A large study published in the “JOSC” examined the impact of two years of classic strength training on change-of-direction tests in young international-level soccer players and found very significant improvements in muscle strength, which translated well to improvements in the specific tests.9

However, the researchers noted that two years of strength training with soccer players would likely improve any athletic ability that uses the leg muscles, regardless of agility. This shows how powerful classic strength training is for athletes, but it also diminishes its specific importance for developing agility.

Now professional Yuval Ashkenazi in his early days with Red Fox building the fundamental strength which will later be used as a weapon

This is not to diminish the importance of plyometric training, of course, which has been researched for nearly 100 years as effective in the art of improving muscular performance. However, since we are focusing on agility, we will concentrate on this component alone.

What about sprint training, as discussed at the beginning of the article? Does it directly help in developing agility? Thirty-six males were examined under a 6-week speed training regimen, which led to significant improvements in their straight-line speed. After cross-referencing with agility test results, to try to find a connection between the increase in speed and improvement in agility times, the researchers could not reach a definitive conclusion that speed equals agility.

The weak correlation between 10-meter sprint times on the left (a clear measure of explosive power) and agility test results on the right in various studies.
data from –https://doi.org/10.1260/1747-9541.10.1.1

Therefore, as mentioned, the improvement in speed for us only serves as a foundation for the real work that will become clearer later. These studies should not be used as an excuse to avoid working on certain qualities, but rather to try to understand the full picture.

Success in the “agility component” is so poorly understood that a large study even concluded that decision-making time on the field (something unrelated to muscular ability) is the main component of the package, more so than the subsequent action .5

This suggests the dominant cognitive ability in agility, as a rugby study concluded that training “response to an attacker” through video clips improved decision-making time from 340 milliseconds to 240 milliseconds6, a very significant improvement . We will expand on the cognitive component in agility training later.

Another large study that also sought a correlation between fitness components and agility found the “secret” in the cognitive component rather than in the muscular components .10

Therefore, unfortunately, evidence of the link between fitness components and the development of agility is very rare, and we will need to focus on the cognitive component along with other factors to fully understand agility.

So, “agility as a mystical art” is perhaps an understatement. The practical mind might ask, “So what’s the bottom line, what’s the best?” but that’s not the right question to ask, as the question itself undermines the complexity of the solution – similar to asking “what’s the best soccer technique training,” which indirectly underestimates the broad world of soccer.

It is my belief that by staying engaged in ongoing discussion, we can avoid potentially erroneous assumptions and find our personal style, connecting our worldview with athletic performance in a harmonious rather than existentially and depressingly manner. However, we will indeed discuss the practicalities of the matter later on, which will satisfy the thirst for practical science.

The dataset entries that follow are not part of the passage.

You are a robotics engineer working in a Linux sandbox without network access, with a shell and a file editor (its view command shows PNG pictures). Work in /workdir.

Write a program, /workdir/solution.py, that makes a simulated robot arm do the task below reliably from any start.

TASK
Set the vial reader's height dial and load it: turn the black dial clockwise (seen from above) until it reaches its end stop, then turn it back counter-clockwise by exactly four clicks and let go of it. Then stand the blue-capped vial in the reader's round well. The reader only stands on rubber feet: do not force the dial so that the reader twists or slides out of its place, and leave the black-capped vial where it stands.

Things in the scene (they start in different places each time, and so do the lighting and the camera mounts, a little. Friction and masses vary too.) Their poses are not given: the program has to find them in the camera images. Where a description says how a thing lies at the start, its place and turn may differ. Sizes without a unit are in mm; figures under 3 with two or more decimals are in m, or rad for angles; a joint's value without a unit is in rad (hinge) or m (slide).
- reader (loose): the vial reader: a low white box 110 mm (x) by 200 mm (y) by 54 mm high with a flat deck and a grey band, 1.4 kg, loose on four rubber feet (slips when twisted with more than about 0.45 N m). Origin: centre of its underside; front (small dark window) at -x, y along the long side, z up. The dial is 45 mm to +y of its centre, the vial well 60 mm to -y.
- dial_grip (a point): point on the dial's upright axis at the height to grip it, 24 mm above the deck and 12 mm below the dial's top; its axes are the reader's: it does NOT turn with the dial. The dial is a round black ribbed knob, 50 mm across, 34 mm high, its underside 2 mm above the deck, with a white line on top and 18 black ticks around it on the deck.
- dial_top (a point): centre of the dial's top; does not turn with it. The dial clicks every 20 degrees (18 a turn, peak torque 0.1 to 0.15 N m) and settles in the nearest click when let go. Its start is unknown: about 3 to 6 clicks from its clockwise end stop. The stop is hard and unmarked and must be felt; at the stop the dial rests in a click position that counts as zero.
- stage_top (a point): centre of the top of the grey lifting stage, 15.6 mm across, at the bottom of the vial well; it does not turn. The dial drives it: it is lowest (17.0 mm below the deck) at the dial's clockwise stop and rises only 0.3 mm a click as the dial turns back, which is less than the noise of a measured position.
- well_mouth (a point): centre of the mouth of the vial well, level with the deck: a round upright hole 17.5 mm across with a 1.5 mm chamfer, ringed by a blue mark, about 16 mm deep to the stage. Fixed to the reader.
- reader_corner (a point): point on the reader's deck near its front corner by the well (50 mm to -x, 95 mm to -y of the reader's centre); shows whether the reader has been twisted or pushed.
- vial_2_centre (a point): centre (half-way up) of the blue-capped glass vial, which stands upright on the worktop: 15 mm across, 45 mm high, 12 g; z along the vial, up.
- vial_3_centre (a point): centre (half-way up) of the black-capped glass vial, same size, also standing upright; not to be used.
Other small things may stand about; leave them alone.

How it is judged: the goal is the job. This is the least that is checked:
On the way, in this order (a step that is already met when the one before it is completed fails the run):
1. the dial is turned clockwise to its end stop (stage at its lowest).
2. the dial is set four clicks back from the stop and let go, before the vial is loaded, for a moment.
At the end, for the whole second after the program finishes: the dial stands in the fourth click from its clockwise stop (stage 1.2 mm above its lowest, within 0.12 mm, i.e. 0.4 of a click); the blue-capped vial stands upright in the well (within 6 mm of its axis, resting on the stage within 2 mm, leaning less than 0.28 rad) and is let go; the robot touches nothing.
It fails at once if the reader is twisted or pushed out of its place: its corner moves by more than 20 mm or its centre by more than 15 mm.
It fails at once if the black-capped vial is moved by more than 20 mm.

We must think that the essence of nature is in its composition and wholeness as one, and not in its parts which can never exist separately from the entity to which they belong.

Aristotle

Enter – Agility Endurance

Here too, following the balance paragraph from the previous chapter, I wanted to use an interesting endurance study to derive a theory (which, in my humble opinion, is the correct way for a coach to work with scientific data) and introduce a new term in the field of capability development.

I will try to establish a cognitive-endurance connection through tactical training of security forces worldwide, which, like ball games, require both coarse chemical ability and mental/cognitive ability to perform surgical actions under harsh conditions.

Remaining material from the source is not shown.